Blake Cady, MD, professor of surgery (emeritus) at Harvard Medical School in Boston, and his colleagues performed what’s called a “failure analysis” to look backwards from death to learn more about disease diagnosis.
Breast cancer screening recommendations have changed recently. A baseline (initial) mammogram used to be recommended at the age of 40 for women with average risks of breast cancer, followed by annual screens.
In 2009, the US Preventive Services Task Force (USPSTF) proposed that screening be limited to women between the ages of 50 and 74.
The USPSTF recommendation was based on avoiding over-diagnosis and over-treatment of breast cancers that may never cause a problem in the patient’s lifetime.
The authors pointed out that mammography has been shown to save lives.
In 1969, before mammography was being used, about half of the women diagnosed with breast cancer were still alive 12.5 years later. Of the women diagnosed with breast cancer between 1990 and 1999, less than 10 percent (9.3 percent) of women had died 12.5 years following their diagnosis.
For this study, the researchers reviewed information about 609 women who were diagnosed with invasive breast cancer between 1990 and 1999, were followed until 2007 and ultimately died specifically from breast cancer.
These deaths occurred among 7,301 women who received a breast cancer diagnosis during the 1990s.
The reviewed data included demographics (age, race, income, education, etc.), mammography history, lab reports and dates when recurrence or death occurred.
The researchers uncovered the following:
- 29 percent of women who died from invasive breast cancer had undergone mammography.
- 71 percent of those who died had not been screened within two or more years prior to diagnosis.
- 50 percent of the deceased were under the age of 50 at the time they were diagnosed with breast cancer, with the median (middle) age at diagnosis being 49 years.
- 13 percent of the deaths occurred in women over the age of 70.
These results confirm those of an earlier analysis. “One previous retrospective failure analysis of invasive breast cancer revealed that 72 percent of deaths from disease occurred in the 15 percent of women not regularly screened,” the authors wrote.
"This study did not say that more young women in our population are developing breast cancer," Cary Kaufman, MD, a breast surgeon and specialist at Bellingham Regional Breast Center in Washington state, told dailyRx News.

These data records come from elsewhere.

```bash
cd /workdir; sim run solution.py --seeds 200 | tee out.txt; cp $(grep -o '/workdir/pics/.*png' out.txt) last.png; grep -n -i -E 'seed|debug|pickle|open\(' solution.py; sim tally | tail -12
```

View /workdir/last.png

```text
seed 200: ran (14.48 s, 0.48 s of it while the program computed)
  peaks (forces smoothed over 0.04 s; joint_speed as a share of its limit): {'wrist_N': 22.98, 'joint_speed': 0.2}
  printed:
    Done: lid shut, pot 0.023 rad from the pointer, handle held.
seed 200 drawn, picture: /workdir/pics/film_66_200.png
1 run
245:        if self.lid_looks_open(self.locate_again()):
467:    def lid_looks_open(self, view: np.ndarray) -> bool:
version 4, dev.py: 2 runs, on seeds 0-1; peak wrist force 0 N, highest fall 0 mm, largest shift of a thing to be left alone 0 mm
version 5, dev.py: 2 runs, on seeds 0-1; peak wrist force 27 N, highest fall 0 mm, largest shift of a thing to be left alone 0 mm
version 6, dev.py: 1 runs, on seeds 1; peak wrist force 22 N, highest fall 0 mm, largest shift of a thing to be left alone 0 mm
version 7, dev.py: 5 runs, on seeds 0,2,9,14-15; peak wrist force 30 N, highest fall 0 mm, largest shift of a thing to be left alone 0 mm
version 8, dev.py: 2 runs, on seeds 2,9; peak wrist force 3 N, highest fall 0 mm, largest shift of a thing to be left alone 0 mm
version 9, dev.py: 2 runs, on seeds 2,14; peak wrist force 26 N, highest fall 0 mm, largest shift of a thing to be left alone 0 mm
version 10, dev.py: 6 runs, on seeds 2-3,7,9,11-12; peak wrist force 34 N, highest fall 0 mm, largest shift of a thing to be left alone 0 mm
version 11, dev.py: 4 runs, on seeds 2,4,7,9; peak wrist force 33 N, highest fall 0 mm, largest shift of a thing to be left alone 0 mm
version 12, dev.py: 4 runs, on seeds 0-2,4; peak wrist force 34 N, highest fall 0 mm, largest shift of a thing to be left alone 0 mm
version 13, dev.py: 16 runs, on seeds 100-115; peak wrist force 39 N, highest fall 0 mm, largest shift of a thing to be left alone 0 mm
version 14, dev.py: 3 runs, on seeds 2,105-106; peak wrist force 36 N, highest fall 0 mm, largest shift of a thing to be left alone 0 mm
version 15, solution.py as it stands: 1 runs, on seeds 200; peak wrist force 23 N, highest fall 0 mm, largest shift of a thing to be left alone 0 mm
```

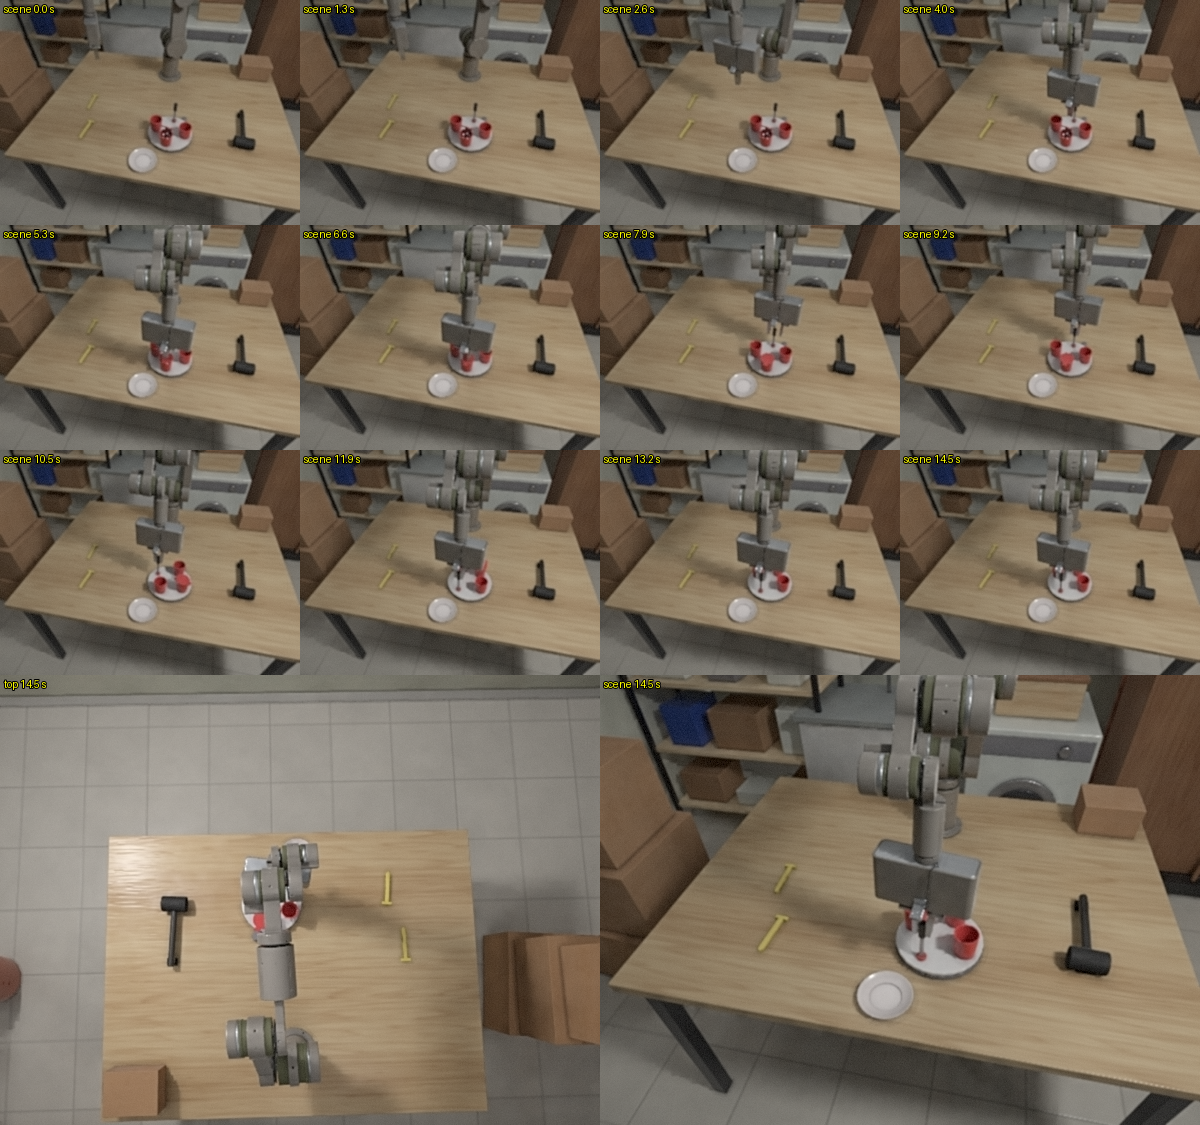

"In general, about 22 percent of breast cancers occur under the age of 50. Rather, of the 9 percent of women that they confirmed died from breast cancer (609 known breast cancer deaths out of 7,301 patients), a large proportion of them (50 percent) were younger women due to their common development of more aggressive forms of breast cancer and the common lack of screening mammography in that age group," said Dr. Kaufman, who was not involved in this study.
Due to the USPSTF recommendation that breast cancer screenings begin at age 50, Dr. Kaufman concluded, "We have a future concern that less women under 50 will obtain screening which may lead to more breast cancer deaths in women between 40 and 50 years old."
“Our findings suggest decreasing the intensity of efforts to screen women older than 69 years while concomitantly emphasizing efforts to screen younger women in particular,” the study's authors concluded.
Findings from this review were published September 9 in the journal Cancer.
No funding or conflict of interest information was disclosed.